Mais ce travail mené par ces intellectuels musulmans est voué à l’échec si l’Occident ne médite pas lui aussi sur ses propres valeurs, formulées juridiquement dans ses diverses « déclarations des droits de l’homme ». Ses principes sont certes valables également pour ses ennemis, mais jusqu’où ? Eternel dilemme qui déchire les démocraties occidentales depuis la Révolution française…

Mais comment repenser nos Droits de l’homme sans les décérébrer ? Le rejet obtus de l’islam n’est pas plus acceptable qu’une initiative comme celle de l’UDC affirmant la primauté du droit national, une initiative tournée autant vers l’Union européenne que vers la Cour européene des droits de l’homme.
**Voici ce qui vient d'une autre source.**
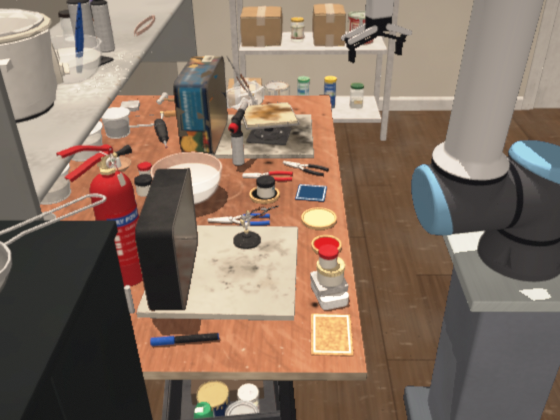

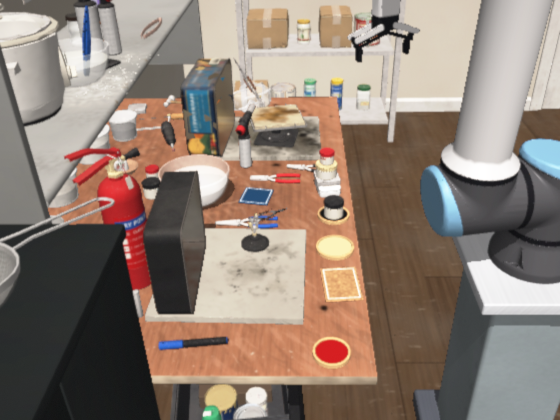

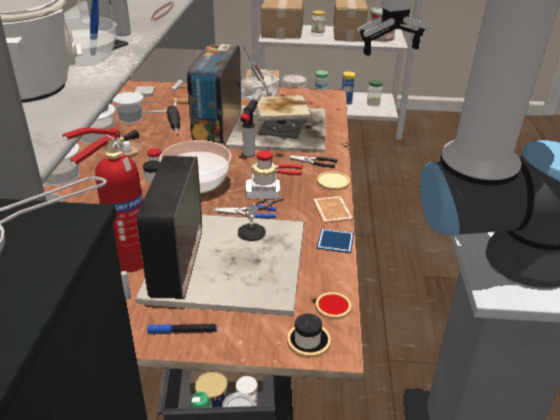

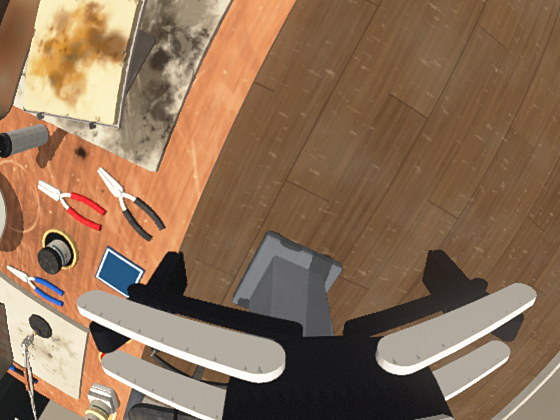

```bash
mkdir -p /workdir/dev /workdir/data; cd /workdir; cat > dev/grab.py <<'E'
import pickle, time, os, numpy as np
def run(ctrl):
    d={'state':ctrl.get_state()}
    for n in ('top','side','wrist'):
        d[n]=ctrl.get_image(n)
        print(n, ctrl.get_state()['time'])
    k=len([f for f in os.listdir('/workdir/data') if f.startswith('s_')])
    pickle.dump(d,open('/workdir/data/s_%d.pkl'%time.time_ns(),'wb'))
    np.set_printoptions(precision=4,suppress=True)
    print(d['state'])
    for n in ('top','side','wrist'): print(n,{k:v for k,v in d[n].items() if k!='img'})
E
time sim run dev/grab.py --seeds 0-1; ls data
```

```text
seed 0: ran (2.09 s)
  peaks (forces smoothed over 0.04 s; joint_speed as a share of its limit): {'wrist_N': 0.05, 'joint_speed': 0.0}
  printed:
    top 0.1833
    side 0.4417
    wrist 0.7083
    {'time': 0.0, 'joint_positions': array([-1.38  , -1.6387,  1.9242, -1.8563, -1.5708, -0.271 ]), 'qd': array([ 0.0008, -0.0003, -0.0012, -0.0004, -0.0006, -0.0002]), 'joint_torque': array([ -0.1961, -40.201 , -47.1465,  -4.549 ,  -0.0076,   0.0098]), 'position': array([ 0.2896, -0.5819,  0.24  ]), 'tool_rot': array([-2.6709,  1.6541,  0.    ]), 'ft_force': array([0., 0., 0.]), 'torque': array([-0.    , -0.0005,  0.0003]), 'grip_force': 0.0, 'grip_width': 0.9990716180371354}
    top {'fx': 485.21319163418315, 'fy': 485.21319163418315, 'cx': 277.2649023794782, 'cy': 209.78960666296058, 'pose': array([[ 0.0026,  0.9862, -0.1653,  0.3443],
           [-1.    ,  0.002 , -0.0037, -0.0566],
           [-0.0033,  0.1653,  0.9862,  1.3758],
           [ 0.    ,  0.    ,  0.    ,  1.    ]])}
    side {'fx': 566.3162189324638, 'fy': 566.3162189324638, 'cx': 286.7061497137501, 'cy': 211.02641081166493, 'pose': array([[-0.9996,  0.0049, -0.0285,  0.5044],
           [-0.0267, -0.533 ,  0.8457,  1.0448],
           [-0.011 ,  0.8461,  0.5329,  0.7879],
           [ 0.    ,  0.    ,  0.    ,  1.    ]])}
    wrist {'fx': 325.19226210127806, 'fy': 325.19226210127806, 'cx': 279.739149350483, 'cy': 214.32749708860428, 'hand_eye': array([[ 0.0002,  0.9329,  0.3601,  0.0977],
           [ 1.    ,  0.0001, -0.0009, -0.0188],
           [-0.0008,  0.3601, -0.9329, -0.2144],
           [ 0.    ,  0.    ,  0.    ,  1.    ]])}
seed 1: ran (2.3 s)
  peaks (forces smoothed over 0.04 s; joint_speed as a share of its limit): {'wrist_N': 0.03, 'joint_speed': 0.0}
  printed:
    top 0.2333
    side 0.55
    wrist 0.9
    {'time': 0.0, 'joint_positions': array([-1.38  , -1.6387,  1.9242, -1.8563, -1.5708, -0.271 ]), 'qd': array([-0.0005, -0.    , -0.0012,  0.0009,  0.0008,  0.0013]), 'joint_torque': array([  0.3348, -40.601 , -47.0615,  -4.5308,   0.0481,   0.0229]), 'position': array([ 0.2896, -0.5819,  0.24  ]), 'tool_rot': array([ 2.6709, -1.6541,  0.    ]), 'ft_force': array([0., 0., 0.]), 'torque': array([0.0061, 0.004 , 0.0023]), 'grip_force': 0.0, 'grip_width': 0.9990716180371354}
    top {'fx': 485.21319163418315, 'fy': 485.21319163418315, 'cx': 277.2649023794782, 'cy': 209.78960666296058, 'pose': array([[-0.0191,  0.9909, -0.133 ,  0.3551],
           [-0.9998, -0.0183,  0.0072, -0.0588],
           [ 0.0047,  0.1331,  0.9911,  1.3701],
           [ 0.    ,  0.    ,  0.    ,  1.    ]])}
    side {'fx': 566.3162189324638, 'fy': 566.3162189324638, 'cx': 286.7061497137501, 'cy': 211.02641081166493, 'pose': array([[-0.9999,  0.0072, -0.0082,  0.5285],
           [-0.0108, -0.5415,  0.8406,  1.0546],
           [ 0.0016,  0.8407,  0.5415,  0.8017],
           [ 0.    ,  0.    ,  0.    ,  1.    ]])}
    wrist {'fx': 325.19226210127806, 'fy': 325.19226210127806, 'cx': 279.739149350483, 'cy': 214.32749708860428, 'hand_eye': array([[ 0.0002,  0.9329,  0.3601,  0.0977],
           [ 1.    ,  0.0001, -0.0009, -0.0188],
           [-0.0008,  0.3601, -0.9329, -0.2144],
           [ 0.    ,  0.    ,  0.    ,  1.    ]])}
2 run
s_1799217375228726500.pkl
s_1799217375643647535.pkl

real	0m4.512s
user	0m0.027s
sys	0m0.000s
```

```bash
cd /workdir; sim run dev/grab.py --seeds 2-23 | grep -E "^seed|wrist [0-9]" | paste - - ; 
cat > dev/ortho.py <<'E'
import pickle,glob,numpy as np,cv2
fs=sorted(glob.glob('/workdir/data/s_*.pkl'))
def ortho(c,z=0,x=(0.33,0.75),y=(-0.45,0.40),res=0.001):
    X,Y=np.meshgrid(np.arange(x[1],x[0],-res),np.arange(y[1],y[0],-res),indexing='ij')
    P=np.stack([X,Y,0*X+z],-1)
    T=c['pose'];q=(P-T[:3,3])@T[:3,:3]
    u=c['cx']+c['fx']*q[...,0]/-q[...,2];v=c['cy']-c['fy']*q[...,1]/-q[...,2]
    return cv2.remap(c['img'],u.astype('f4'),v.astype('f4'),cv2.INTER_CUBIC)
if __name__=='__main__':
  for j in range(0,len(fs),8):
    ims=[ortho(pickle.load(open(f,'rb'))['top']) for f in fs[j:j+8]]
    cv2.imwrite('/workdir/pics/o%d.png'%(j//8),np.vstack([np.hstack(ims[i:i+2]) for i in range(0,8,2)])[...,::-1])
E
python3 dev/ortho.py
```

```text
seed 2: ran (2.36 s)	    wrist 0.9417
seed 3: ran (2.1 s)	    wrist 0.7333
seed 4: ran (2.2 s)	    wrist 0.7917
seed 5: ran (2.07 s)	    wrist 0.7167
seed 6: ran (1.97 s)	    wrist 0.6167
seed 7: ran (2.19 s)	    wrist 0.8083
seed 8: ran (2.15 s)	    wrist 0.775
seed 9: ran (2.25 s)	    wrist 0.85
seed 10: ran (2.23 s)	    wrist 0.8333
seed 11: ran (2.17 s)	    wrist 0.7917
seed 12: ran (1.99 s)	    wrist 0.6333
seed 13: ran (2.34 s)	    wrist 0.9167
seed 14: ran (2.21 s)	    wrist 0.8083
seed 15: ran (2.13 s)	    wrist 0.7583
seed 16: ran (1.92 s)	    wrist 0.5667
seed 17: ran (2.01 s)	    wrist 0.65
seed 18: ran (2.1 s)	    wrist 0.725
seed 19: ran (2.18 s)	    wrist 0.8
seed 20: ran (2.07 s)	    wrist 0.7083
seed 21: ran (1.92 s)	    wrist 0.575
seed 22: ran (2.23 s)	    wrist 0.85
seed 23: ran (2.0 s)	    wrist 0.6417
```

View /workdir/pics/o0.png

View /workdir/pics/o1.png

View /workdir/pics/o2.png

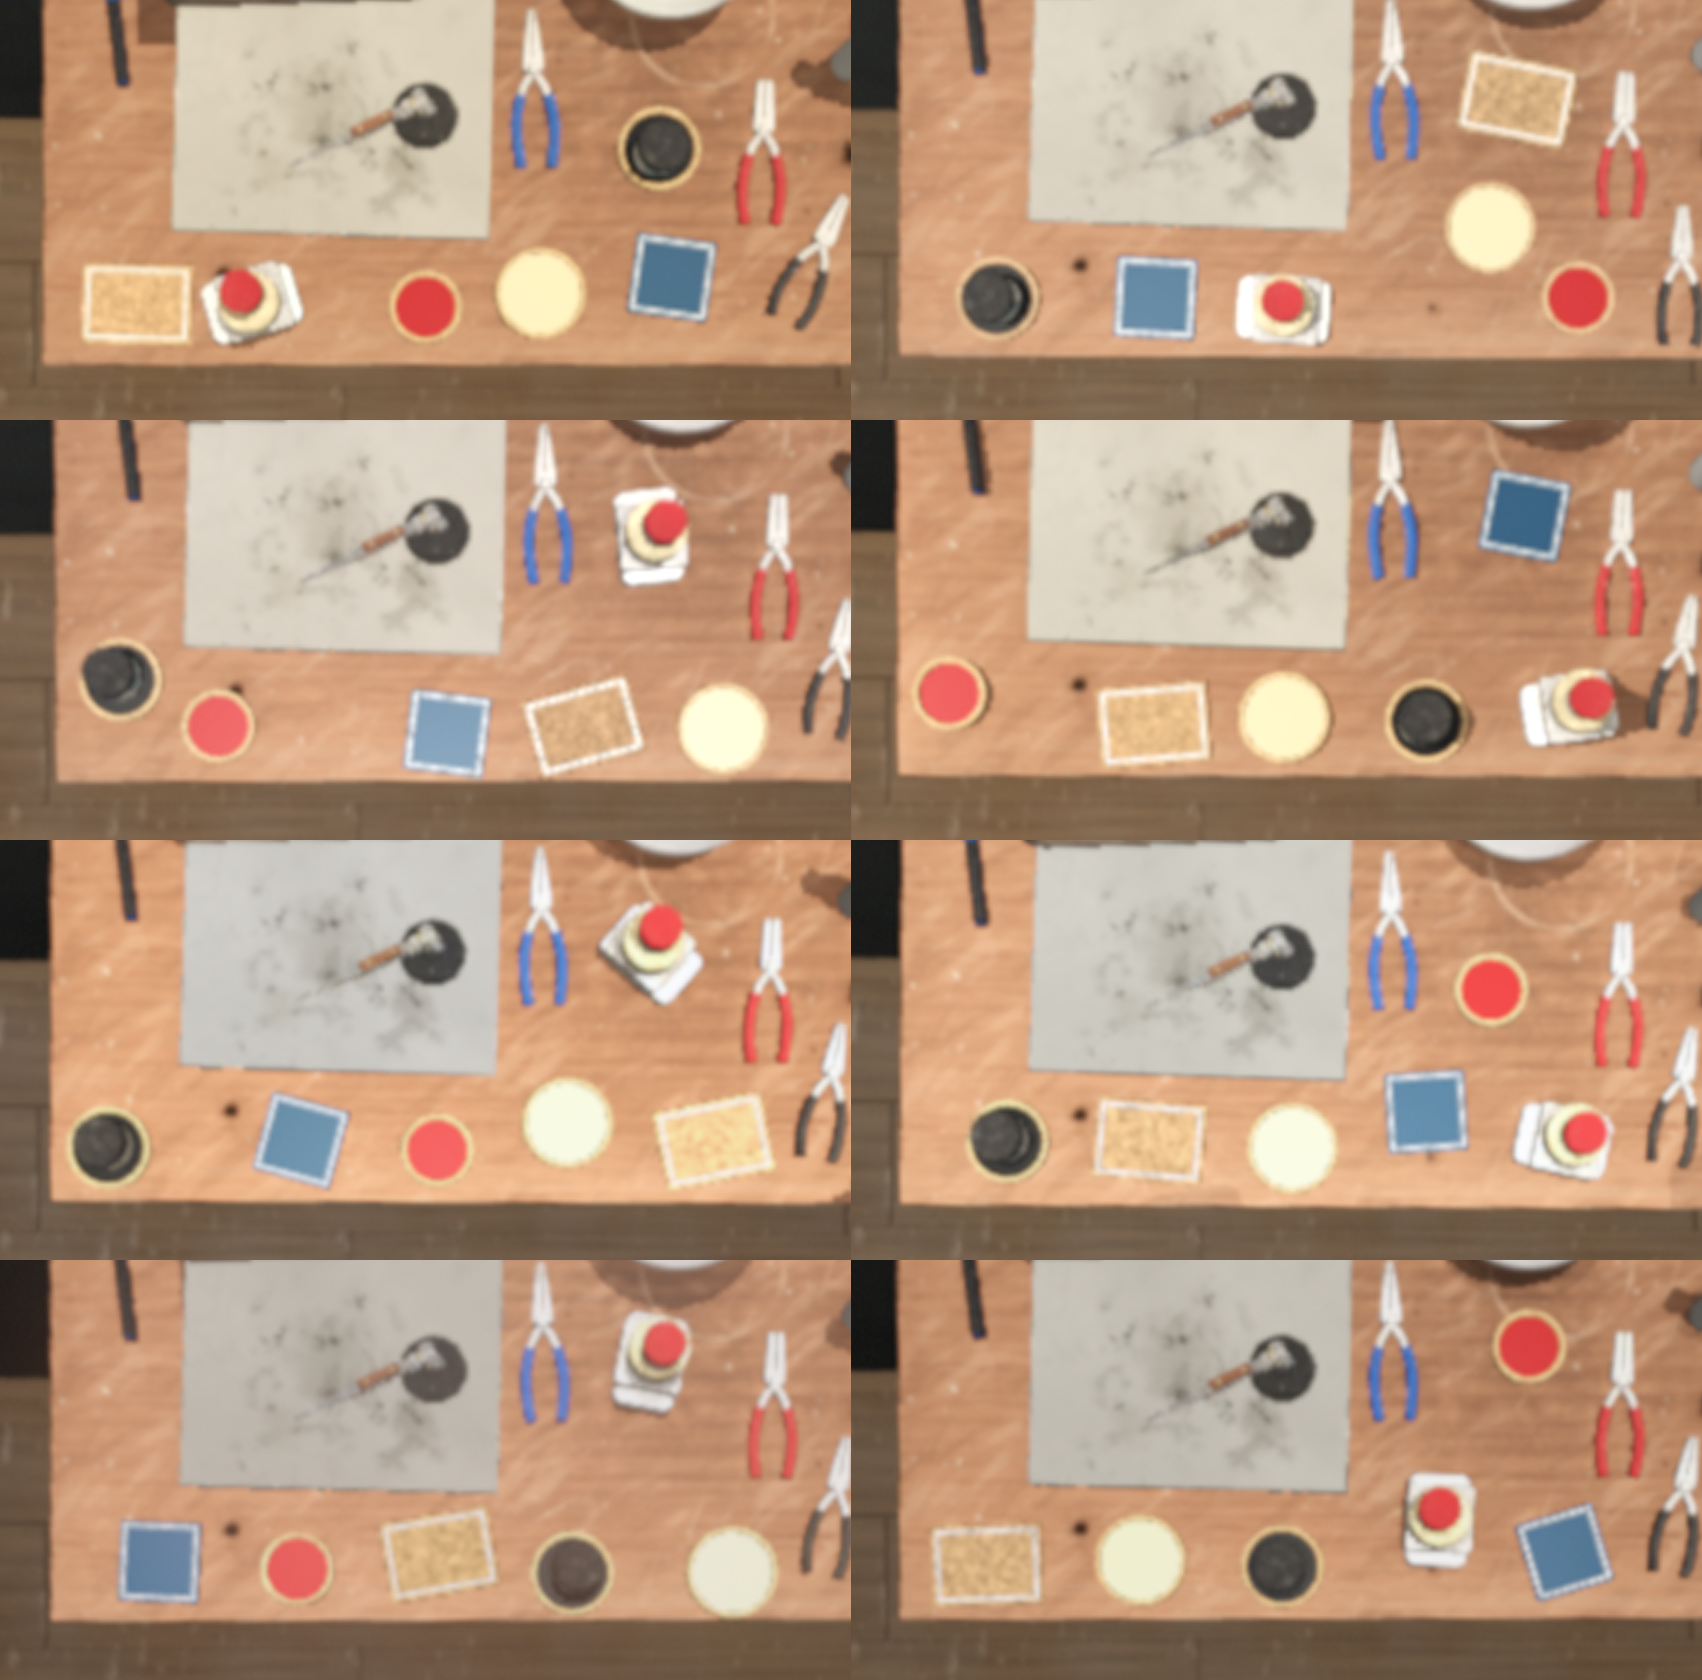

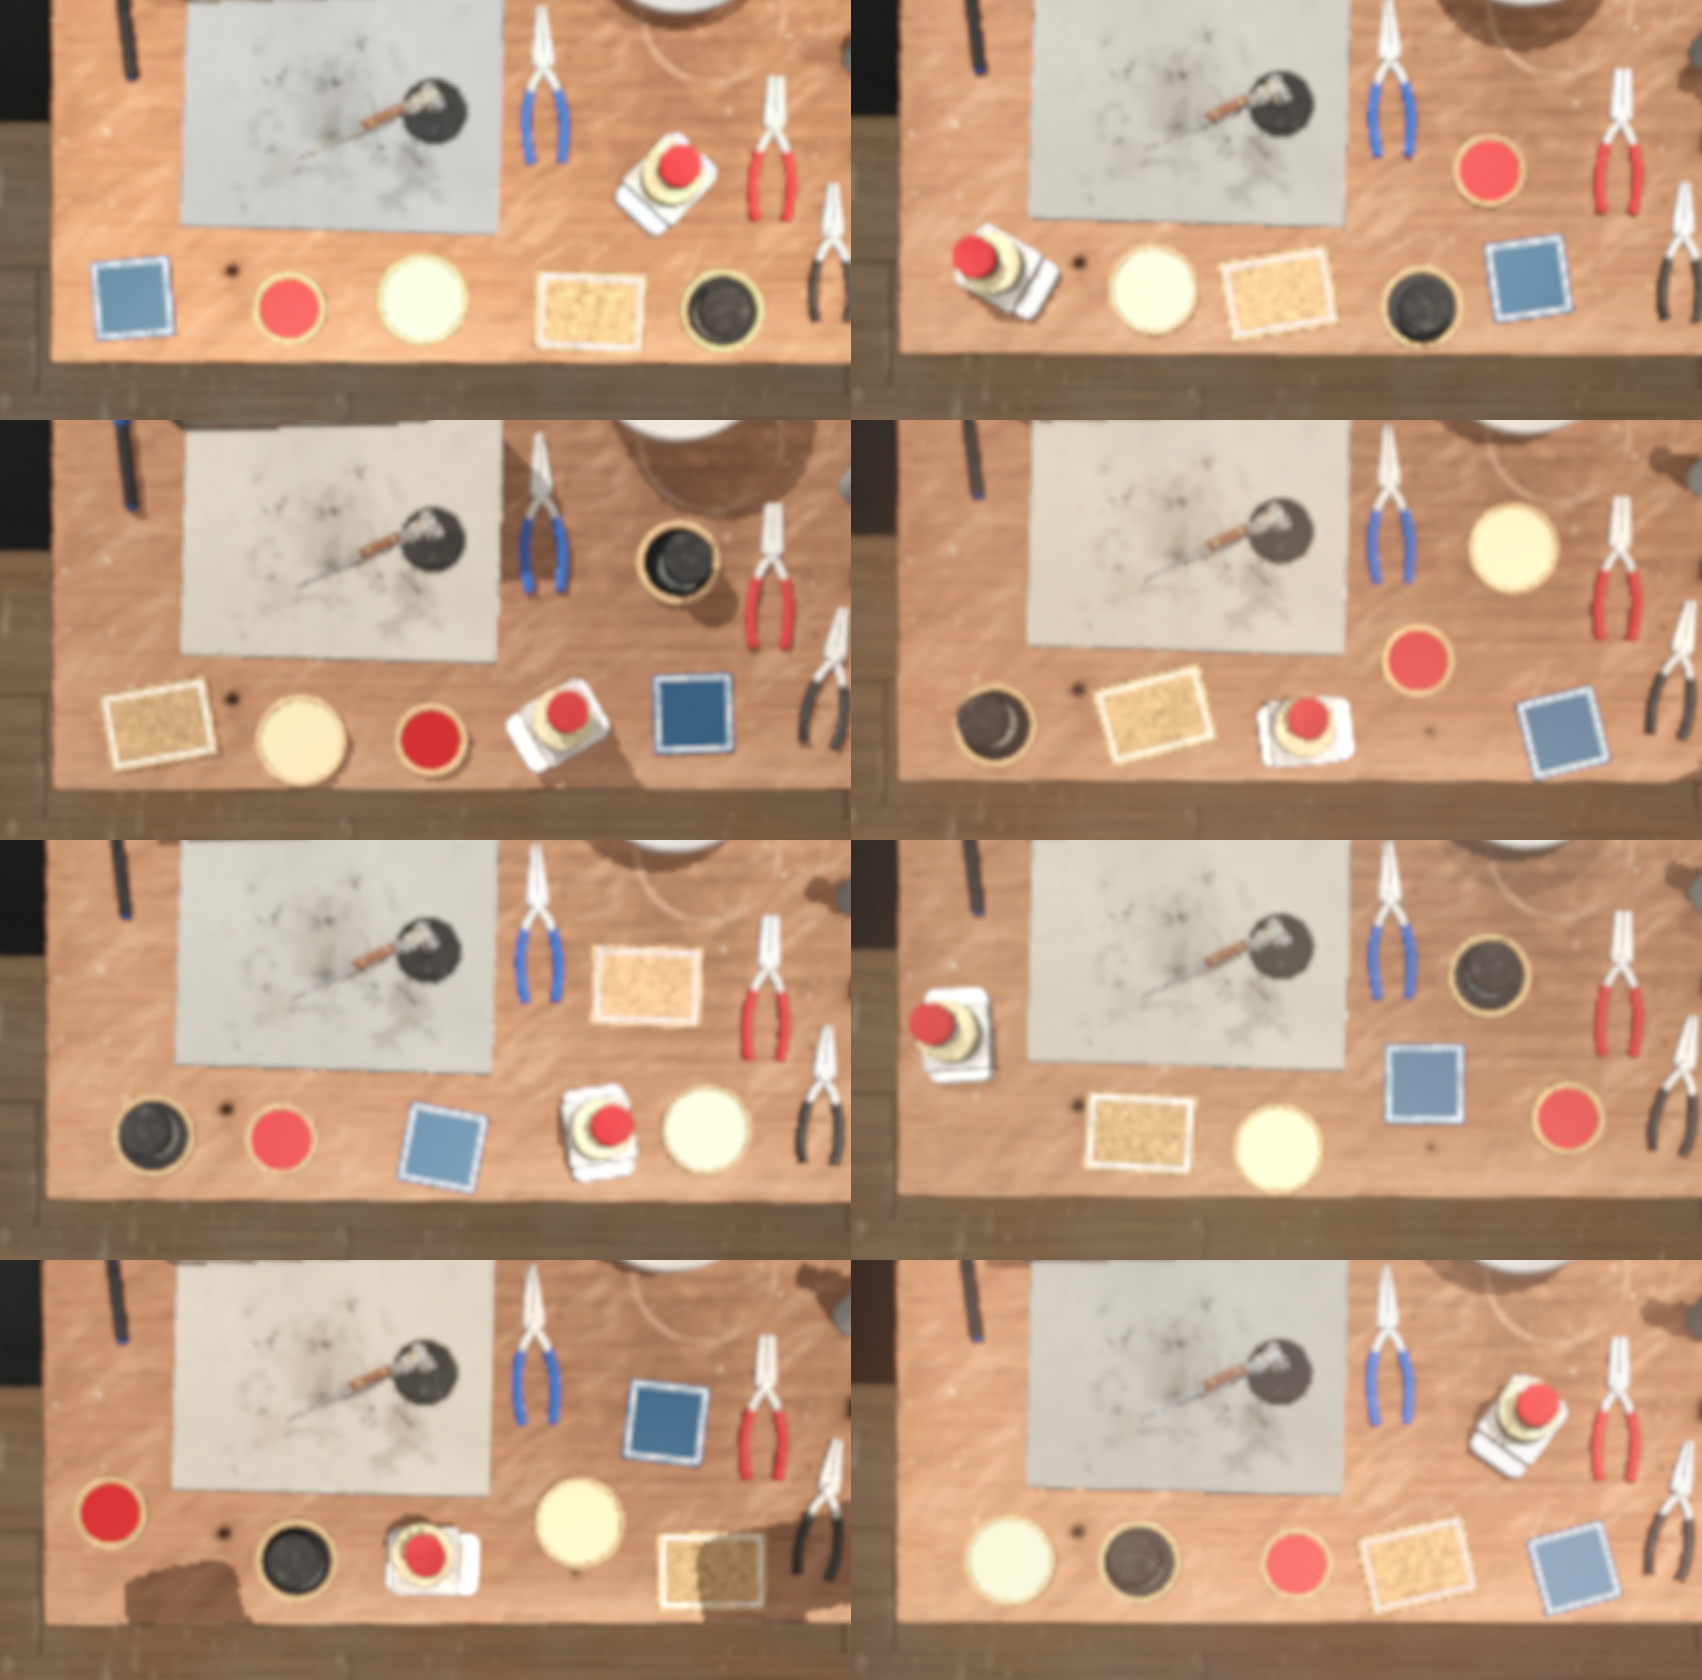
En revanche, les droits de l’homme « dogmatisés », quand il sont érigés au rang d’une morale de substitution dans nos sociétés sécularisées, ne seront guère utiles s’ils ne placent pas des limites aux abus dont ils sont l’objet par ceux qui les méprisent.

Ces droits de l’homme reposent sur un socle culturel, né sur le continent européen : refuser cette réalité signifie les vider de leur sens et donc admettre qu’ils sont remplaçables par d’autres valeurs, peut-être hostiles à la démocratie. Ils attisent un relativisme qui attise les discours les plus vindicatifs en Occident et désarçonnent  les populations.

Il existe sans aucun doute un espace de réflexion pour les réformateurs de l’islam et et les partisans de Droits de l’homme reconnus dans un universalisme qui ne serait pas absolu. Il faut l’envahir avant qu’il ne soit définitivement trop tard.

Olivier Meuwly

Docteur en droit et ès lettres, Olivier Meuwly est auteur de plusieurs ouvrages portant sur l'histoire suisse, l'histoire des partis politiques et l'histoire des idées. Auteur notamment d'une biographie du Conseiller fédéral Louis Ruchonnet (1824-1893) et de l'ouvrage: «La droite et la gauche: Hier, aujourd'hui, demain». Essai historique sur une nécessité structurante (2016). Son dernier livre: "Une histoire de la démocratie directe en Suisse" (2018).